WHY THIS IS IMPORTANT
The invention of antibiotics was a major breakthrough in medical science. Antibiotics are used to treat illness caused by bacteria. Development of these medicines meant that illnesses, like pneumonia, which were often fatal, could be treated. That saved millions of lives. The effectiveness of antibiotics is decreasing because they are being overused. Microorganisms that are being exposed to antibiotics change genetically over time and develop resistance. As a result “superbugs” are developing. We have no effective treatment for these “superbugs”. The development of resistance to antibiotics is a major public health concern worldwide. Unhelpful, clinically unwarranted variation in care is a major contributor. Point of care testing that is proven to be cost effective in clinical trials could help improve the quality of care and thus patient outcomes especially for CA-ARTI, the commonest acute reasons for consulting health services in community care setting and for antibiotic use. However, an initial description of the presentation (case mix) and management of CA-ARTI in different community care settings is urgently needed.
The study will run over a 2 week period in approximately 20 European countries. Researchers will collect information from health settings where antibiotics are often prescribed for patients who have respiratory infections, including general practice, urgent care centres, accident and emergency and other acute services in hospitals, paediatric care centres, and long term care facilities, both in and out of office-hours care.

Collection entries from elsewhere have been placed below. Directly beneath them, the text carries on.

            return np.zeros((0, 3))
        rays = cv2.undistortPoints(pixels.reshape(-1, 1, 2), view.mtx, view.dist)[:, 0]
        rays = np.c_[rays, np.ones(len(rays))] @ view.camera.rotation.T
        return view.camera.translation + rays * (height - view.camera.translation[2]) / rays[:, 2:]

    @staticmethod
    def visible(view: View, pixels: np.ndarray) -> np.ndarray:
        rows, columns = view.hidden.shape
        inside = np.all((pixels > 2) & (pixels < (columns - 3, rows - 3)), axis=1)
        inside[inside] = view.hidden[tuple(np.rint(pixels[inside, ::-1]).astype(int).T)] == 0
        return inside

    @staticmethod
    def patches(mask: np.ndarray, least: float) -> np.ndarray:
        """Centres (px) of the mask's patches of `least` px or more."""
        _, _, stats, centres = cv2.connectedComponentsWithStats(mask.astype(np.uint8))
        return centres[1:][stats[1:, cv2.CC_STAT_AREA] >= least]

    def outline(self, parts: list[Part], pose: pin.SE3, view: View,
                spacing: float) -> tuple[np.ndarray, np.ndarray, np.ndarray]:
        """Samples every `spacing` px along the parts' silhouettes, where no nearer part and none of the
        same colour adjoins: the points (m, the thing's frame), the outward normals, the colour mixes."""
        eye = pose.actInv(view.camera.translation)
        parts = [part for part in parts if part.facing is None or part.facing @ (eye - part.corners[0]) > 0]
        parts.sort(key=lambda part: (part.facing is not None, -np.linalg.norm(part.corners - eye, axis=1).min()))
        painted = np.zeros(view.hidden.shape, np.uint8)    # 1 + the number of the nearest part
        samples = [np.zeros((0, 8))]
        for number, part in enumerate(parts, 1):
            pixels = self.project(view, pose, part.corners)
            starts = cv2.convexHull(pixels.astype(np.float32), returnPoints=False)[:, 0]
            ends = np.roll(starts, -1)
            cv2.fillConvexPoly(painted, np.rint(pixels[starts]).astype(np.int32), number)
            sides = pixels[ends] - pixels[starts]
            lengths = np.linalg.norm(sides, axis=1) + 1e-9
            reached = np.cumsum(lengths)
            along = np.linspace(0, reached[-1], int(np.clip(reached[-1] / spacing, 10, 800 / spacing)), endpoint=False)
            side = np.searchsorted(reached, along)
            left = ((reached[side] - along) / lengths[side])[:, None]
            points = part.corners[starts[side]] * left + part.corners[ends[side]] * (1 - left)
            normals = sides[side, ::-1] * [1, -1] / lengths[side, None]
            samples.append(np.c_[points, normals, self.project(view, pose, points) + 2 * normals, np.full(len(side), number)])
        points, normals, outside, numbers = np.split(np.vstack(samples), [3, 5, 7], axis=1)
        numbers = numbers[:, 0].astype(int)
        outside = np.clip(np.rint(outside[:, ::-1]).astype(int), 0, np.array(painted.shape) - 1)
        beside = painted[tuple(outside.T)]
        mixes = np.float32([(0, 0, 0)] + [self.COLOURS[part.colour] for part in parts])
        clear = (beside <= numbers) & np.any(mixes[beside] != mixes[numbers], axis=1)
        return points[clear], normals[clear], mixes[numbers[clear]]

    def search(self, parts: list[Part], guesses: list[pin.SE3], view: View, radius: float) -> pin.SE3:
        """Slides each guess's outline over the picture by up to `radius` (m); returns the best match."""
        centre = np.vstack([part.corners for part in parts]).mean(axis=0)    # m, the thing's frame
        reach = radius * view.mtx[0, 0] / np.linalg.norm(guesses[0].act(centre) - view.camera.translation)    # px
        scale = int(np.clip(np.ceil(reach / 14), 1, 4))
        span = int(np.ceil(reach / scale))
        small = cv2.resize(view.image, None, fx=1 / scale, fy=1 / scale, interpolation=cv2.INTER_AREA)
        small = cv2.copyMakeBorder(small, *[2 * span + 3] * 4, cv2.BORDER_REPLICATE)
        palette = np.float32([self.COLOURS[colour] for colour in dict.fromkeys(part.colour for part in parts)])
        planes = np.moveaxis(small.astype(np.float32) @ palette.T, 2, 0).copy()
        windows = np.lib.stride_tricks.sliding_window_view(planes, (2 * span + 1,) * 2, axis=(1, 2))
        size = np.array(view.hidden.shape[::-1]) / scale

2. A platform, response-adaptive randomised controlled trial in winter seasons II and III (PRUDENCE).
The trial will evaluate the use of clinical algorithms that include a diagnostic test for community acquired acute respiratory tract infection compared to usual care without the addition of a diagnostic test and/or using different diagnostic tests. The trial may therefore have several arms. We will assess effectiveness in terms of both reductions in antibiotic prescribing and in terms of patient recovery, as reduction in antibiotic prescribing should not be at the expense of poorer outcomes for patients.
This will be a multi-country, prospective, platform, response-adaptive, randomised clinical trial in community care. We will be able to drop arms as soon as they are proven to meet (or proven not to meet) pre-specified thresholds for effectiveness or non-effectiveness, and add in new arms during the course of the trial itself (platform trial). The proportion of participants allocated to trial arms may be altered at pre-specified assessment points in response to emerging trial outcomes against predetermined criteria about performance to enhance study efficiency (response adaptive randomization).
BENEFITS TO THE PATIENT AND NHS
Support community care prescribers in their decision to prescribe antibiotics to patients with CA-ARTI to those that need them. This should result in changes in antimicrobial prescribing/reduced antimicrobial resistance.